Un mélange de robusta et de graines torréfiées, infusé dans un filtre-chaussette puis versé sur la glace. Le café noir des rues de Bangkok, sucré et fumé.

Sommaire
  1. Fiche de dégustation
  2. Préparation
  3. Matériel
  4. Profil de goût
  5. Variantes
  6. Erreurs classiques
  7. Boissons proches
  8. Questions fréquentes
  9. Sources

Présentation

L'oliang est un café glacé thaïlandais préparé à partir d'un mélange qui ne contient pas que du café. La Wikipedia anglaise en donne la composition : mouture de robusta, sucre brun et diverses graines et céréales torréfiées, cardamome, maïs, soja, riz et sésame. De là viennent son parfum fumé et ses notes de céréales grillées.

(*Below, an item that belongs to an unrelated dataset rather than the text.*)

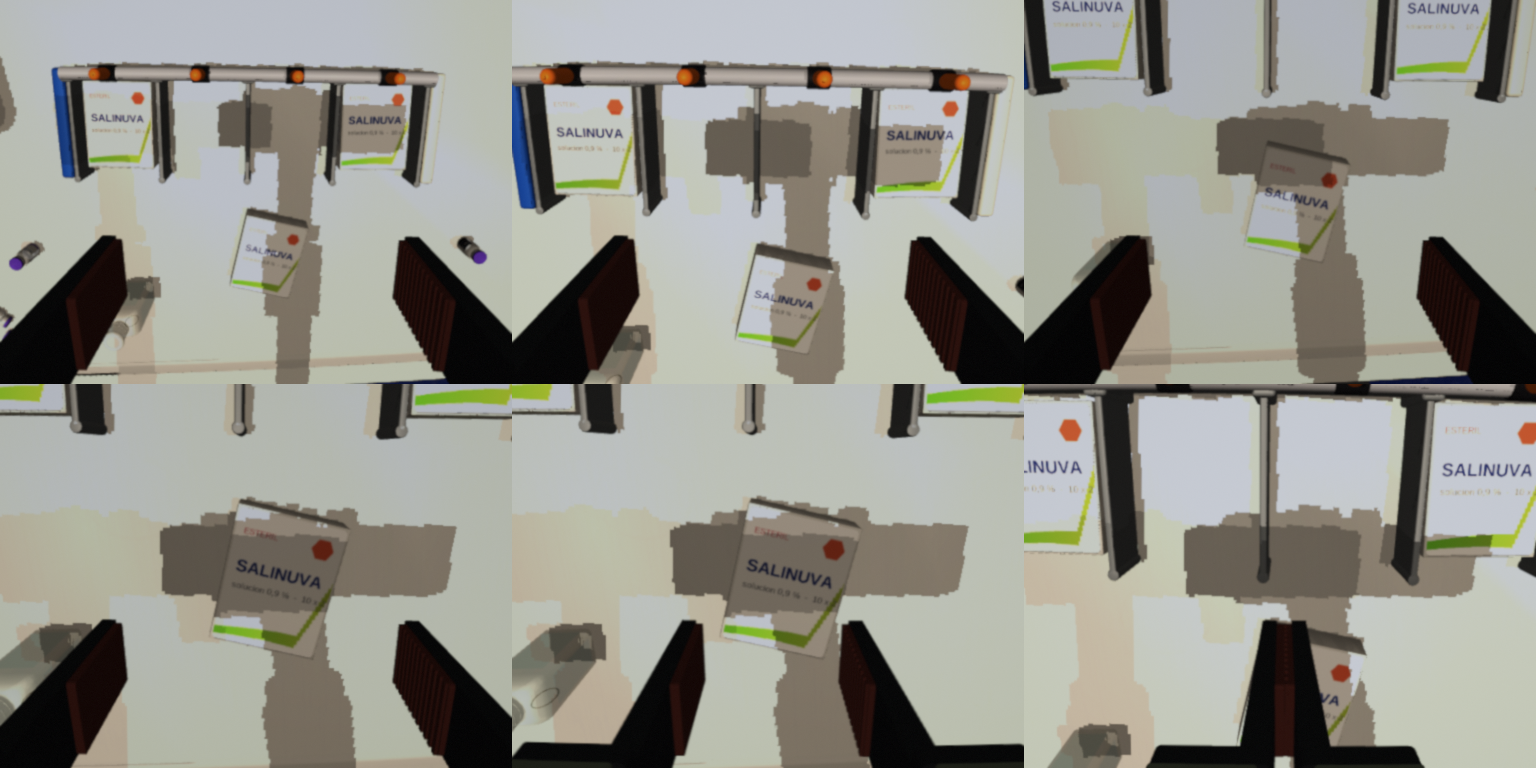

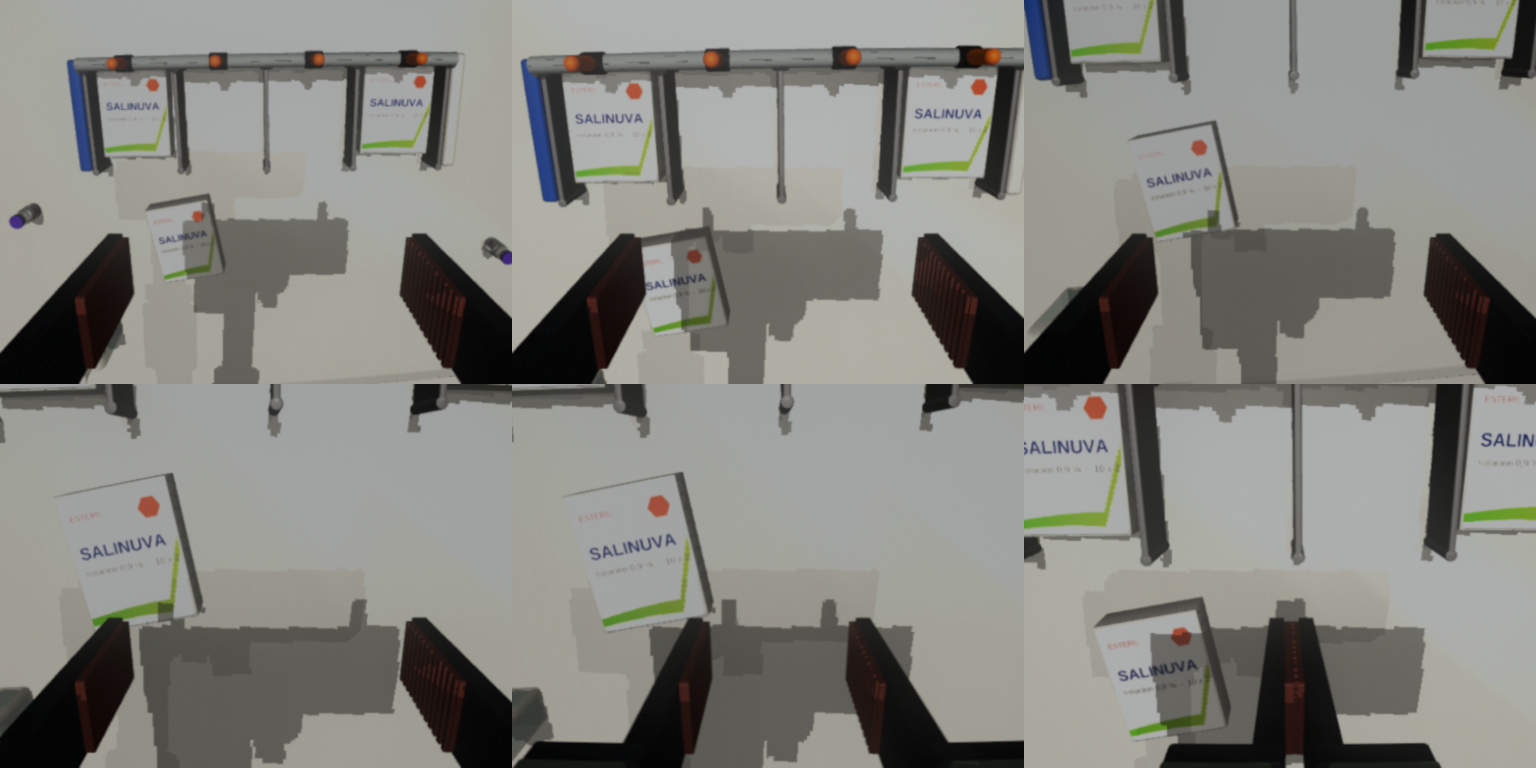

La préparation passe par un filtre en tissu appelé tungdtom, une chaussette de coton tendue sur un anneau métallique muni d'un manche. On y met le mélange, on verse de l'eau bouillante, et on laisse infuser une dizaine de minutes jusqu'à obtenir un café très foncé et très concentré, prêt à recevoir la glace.

Le nom vient du teochew 烏涼, qui signifie littéralement noir et glacé. Les Teochew forment la majorité de la population chinoise de Thaïlande, et l'oliang appartient à cette double culture. Servi nature, il ne contient aucun produit laitier ; c'est en le complétant de lait qu'on obtient les autres boissons de la famille.

Préparation

≈ 15 min · 1 grand verre

Ingrédients

  • Mélange oliang (robusta moulu, maïs, soja, riz, sésame, cardamome torréfiés)30 g
  • Eau bouillante250 ml
  • Sucre brun ou sirop de sucre10 à 20 g, au goût
  • Glaçons1 verre plein (≈ 150 g)
  • Lait concentré sucré ou lait évaporéfacultatif, 20 à 30 ml
  1. Charger le filtre. 30 g de mélange oliang dans le filtre en tissu, le tungdtom. À défaut, un filtre à thé en coton, une chaussette à café ou une cafetière à piston font le travail.

  2. Verser l'eau bouillante. 250 ml d'un coup sur la mouture, en deux fois si le filtre est étroit. Le mélange gonfle beaucoup à cause des céréales.

  3. Laisser infuser dix minutes. Le filtre trempe dans le récipient, comme un sachet de thé. Le liquide doit devenir presque noir et sentir la céréale grillée.

  4. Sucrer à chaud. 10 à 20 g de sucre brun remués dans le café encore chaud. Sur la glace, le sucre ne se dissoudrait plus.

  5. Verser sur un verre de glaçons. Remplissez un grand verre de glace et versez le café dessus. Une bonne partie fond aussitôt, c'est pourquoi l'infusion est faite si serrée.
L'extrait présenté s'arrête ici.